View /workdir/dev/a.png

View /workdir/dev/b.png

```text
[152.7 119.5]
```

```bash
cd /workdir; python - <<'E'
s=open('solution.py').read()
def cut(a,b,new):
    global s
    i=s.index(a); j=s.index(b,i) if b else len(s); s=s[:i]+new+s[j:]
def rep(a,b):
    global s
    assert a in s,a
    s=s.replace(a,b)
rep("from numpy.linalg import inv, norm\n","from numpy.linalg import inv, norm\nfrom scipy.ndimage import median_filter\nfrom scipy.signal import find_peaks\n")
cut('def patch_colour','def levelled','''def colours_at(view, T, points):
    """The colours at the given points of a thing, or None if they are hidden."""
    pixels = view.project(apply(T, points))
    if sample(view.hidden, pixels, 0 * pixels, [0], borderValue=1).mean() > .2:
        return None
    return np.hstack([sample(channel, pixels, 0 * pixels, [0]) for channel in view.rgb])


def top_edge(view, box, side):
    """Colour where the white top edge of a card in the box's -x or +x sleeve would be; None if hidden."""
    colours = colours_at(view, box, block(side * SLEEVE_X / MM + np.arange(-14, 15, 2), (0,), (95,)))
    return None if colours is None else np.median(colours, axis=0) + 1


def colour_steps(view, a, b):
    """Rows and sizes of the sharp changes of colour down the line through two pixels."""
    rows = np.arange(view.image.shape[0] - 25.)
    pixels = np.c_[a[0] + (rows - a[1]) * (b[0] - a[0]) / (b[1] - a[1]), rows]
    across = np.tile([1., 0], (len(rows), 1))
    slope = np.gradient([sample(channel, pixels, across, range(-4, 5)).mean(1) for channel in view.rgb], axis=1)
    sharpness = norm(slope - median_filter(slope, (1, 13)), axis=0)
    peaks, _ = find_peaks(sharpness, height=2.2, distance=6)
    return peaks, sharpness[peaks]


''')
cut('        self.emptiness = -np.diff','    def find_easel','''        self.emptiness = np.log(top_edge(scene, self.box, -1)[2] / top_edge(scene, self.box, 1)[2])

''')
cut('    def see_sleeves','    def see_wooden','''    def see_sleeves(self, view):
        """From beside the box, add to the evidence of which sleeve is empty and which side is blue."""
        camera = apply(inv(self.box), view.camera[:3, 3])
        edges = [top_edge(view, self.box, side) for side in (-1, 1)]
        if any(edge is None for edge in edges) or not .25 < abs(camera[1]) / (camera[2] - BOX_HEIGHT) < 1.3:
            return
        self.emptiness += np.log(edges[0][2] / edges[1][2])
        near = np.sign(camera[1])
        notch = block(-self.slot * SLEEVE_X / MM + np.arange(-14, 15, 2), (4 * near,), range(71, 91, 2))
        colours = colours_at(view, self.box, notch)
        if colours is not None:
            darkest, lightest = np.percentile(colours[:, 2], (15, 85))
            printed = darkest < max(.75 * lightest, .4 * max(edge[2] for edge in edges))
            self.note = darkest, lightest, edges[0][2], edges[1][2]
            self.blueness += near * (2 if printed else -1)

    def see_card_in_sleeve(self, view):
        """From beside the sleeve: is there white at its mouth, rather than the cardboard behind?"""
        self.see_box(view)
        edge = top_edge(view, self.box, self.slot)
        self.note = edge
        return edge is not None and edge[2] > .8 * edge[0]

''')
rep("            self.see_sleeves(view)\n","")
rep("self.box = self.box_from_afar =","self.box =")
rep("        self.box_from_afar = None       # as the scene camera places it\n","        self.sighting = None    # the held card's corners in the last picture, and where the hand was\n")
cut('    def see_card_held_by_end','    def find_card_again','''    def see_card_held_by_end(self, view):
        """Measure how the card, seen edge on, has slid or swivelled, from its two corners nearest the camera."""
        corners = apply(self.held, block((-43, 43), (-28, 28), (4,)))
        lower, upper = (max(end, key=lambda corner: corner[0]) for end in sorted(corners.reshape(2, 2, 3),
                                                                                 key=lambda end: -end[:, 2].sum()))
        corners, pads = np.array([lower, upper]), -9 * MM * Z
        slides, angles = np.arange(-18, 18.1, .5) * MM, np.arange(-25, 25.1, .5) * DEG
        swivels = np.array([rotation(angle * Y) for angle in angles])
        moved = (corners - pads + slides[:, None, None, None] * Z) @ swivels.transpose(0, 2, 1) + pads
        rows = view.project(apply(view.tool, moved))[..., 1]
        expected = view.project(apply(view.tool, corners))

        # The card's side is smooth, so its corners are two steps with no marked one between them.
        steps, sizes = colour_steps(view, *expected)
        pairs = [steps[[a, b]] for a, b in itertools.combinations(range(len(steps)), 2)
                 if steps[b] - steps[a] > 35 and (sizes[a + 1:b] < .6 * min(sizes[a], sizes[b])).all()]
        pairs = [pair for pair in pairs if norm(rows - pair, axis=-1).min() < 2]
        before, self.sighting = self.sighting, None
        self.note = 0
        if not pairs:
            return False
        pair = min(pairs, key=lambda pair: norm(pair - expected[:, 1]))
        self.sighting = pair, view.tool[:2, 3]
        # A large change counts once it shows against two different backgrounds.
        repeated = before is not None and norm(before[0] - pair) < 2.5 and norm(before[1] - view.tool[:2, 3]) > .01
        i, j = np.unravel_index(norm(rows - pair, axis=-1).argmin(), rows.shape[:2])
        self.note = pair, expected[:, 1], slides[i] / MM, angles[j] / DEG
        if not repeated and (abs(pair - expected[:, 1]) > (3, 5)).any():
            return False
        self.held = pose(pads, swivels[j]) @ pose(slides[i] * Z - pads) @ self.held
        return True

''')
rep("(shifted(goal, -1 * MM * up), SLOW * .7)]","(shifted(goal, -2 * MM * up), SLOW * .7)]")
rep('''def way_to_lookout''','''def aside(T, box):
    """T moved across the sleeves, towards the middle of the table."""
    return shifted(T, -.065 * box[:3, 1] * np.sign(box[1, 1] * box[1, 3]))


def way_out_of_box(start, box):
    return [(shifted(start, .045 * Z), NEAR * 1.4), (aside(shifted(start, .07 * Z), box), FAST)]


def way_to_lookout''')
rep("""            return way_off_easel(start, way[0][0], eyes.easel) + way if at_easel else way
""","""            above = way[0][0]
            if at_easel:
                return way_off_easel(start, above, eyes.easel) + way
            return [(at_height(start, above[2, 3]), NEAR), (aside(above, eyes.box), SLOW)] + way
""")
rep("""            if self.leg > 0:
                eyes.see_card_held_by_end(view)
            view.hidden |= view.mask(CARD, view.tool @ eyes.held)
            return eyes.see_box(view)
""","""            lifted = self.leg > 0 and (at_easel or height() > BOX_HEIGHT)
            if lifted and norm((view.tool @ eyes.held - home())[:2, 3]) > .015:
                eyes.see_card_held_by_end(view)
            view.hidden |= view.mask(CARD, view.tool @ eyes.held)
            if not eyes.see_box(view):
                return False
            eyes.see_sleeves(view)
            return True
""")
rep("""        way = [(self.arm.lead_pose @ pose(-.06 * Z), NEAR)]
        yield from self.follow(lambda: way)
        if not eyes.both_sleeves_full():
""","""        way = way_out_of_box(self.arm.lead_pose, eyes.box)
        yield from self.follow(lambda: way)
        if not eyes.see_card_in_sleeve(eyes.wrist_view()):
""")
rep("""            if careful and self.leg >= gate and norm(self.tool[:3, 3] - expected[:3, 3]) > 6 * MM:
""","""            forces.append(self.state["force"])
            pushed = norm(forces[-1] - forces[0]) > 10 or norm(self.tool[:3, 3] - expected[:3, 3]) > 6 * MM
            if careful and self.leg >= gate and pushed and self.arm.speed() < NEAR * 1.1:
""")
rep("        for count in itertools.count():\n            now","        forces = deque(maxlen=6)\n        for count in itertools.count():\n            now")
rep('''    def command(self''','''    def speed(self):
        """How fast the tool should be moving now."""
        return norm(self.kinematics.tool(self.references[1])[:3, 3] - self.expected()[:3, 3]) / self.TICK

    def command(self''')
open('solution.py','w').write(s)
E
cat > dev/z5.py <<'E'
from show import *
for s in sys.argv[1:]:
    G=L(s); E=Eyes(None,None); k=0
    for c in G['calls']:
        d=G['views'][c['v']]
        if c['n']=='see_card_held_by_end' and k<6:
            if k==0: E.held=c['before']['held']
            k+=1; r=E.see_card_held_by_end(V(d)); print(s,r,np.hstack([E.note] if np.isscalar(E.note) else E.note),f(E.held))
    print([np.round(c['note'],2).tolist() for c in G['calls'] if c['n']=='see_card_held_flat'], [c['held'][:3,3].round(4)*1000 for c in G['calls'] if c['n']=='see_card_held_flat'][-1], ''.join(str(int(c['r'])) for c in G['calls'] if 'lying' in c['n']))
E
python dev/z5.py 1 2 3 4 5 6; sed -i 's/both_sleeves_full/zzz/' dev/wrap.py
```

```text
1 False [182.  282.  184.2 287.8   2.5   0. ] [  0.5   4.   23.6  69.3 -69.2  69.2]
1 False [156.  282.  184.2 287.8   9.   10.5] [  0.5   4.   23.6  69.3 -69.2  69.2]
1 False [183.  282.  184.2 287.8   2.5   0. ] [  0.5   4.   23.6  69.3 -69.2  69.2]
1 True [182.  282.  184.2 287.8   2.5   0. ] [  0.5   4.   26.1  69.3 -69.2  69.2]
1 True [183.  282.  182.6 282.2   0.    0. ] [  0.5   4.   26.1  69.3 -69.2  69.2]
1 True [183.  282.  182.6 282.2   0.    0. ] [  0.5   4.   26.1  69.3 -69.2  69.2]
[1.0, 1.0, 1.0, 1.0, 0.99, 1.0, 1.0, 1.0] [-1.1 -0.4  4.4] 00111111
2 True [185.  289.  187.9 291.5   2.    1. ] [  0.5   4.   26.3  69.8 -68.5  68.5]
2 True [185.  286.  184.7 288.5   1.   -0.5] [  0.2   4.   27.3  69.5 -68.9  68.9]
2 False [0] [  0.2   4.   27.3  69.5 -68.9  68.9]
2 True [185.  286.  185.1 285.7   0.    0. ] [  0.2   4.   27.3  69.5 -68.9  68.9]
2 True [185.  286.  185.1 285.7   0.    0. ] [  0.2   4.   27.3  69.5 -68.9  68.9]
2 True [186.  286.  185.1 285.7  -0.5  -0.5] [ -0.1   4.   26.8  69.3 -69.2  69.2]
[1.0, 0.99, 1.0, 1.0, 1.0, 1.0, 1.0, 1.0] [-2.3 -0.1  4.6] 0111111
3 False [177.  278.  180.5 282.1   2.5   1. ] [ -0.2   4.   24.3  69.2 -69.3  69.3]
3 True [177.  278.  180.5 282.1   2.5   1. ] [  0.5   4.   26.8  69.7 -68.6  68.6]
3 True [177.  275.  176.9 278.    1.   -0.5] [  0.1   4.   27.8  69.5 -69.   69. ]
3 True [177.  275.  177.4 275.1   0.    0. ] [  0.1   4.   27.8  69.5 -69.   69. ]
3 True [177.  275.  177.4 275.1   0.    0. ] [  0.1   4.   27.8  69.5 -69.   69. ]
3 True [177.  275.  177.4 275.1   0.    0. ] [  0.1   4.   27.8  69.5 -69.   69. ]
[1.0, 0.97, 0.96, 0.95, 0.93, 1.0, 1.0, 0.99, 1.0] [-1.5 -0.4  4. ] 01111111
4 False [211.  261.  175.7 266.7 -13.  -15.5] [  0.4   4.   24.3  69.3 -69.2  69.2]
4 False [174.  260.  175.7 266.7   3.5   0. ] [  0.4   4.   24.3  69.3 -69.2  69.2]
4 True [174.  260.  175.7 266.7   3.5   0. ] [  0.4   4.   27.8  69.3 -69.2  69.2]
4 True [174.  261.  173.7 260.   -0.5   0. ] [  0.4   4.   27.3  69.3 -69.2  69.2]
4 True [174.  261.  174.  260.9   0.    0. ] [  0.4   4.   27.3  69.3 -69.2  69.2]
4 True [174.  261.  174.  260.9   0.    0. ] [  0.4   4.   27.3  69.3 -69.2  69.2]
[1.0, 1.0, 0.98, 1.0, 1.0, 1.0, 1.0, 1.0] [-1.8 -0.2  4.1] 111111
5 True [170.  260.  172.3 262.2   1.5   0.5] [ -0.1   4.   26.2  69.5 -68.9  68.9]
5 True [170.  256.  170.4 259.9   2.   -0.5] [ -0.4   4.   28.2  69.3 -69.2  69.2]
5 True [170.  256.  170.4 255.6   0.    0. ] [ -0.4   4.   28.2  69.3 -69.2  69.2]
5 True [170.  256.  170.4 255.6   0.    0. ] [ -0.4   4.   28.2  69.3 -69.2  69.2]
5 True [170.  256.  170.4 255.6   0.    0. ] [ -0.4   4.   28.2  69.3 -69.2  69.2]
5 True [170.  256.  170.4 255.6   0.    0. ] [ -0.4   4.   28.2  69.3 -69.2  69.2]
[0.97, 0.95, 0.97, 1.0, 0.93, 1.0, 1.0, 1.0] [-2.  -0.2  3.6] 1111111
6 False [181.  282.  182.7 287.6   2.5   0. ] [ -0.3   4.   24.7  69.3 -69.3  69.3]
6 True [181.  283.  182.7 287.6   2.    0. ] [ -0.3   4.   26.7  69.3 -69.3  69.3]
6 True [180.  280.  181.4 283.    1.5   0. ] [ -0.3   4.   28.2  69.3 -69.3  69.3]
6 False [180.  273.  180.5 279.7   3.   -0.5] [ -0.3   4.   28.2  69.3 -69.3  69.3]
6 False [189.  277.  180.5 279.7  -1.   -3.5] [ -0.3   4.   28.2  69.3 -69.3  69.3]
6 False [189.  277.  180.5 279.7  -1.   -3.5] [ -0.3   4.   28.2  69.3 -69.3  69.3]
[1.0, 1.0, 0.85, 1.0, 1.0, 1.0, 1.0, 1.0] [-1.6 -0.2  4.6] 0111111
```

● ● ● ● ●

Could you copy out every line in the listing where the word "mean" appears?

    if sample(view.hidden, pixels, 0 * pixels, [0], borderValue=1).mean() > .2:
    slope = np.gradient([sample(channel, pixels, across, range(-4, 5)).mean(1) for channel in view.rgb], axis=1)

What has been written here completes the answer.